We almost reached the end of another calendar year and the wonderful tradition of the Java Advent Calendar continues into another year. I’ve had the pleasure of either opening or at least contributing to the 24 yearly surprise articles for a few years now and it always lets me be thankful again to celebrate the creativity, knowledge, and the power to share of the amazing Java community. With that in mind, I wish you and your loved ones an amazing time running up to the end of year and hope you get to recharge your batteries and enjoy a daily learning experience with the amazing authors presenting a new topic for the coming 23 days.

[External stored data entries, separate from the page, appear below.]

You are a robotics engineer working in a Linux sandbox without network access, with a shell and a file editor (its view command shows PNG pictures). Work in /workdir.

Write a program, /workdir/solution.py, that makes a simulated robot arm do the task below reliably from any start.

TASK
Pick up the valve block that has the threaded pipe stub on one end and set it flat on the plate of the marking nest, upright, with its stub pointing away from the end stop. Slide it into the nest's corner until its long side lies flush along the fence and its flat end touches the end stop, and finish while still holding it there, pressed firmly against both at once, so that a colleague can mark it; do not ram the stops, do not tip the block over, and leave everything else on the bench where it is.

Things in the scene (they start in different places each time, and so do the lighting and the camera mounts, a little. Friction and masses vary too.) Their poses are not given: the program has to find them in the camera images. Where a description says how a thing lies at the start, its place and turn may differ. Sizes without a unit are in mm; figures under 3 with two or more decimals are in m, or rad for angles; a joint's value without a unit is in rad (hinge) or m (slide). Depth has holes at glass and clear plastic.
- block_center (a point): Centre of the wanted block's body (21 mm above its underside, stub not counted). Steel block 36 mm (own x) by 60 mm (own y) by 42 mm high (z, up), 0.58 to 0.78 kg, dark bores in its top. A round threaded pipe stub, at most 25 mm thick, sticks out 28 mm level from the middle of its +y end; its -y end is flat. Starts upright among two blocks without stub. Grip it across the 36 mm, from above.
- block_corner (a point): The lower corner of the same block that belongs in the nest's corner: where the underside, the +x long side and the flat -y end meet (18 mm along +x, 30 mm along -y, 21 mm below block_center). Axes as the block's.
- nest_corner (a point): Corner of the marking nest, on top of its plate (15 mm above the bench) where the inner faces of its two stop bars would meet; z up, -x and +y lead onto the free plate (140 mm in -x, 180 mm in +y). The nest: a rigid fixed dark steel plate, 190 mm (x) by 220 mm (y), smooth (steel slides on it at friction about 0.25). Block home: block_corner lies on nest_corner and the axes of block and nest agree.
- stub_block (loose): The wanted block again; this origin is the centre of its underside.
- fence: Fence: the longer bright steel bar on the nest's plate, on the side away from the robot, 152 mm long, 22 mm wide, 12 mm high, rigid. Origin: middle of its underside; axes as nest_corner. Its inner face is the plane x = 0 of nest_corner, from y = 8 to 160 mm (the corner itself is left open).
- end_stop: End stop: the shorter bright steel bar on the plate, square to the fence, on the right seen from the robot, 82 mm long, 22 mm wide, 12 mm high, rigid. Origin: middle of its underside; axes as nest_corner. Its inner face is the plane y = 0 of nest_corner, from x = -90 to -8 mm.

Java for sure isn’t an afterthought. Won’t be for a while longer and has shown to adopt seamlessly even to ever changing, modern, cloud-native architectures and requirements. One reason for this for sure is the endless innovation being driven by the language and the platforms but also more and more projects continue to push the boundaries of what’s possible by creating better open source frameworks to solve challenges. One of those challenges is connecting applications. And I am deliberately not talking about services here but I am also not excluding them. With more organizations paying close attention to what workloads are running on which infrastructure the true multi cloud landscapes silently became a reality. And the reasons for this are plenty. Governance, (data-)sovereignty, cost management, privacy and others. And applications need to make sure to either wait for infrastructure to provide the necessary integrations or implement them themselves. The last point is particularly challenging when applications need to cross network boundaries or various cloud implementations. A brilliant way to address this presents Skupper: A powerful open-source project that emerged as a solution to streamline multi cloud communication for developers.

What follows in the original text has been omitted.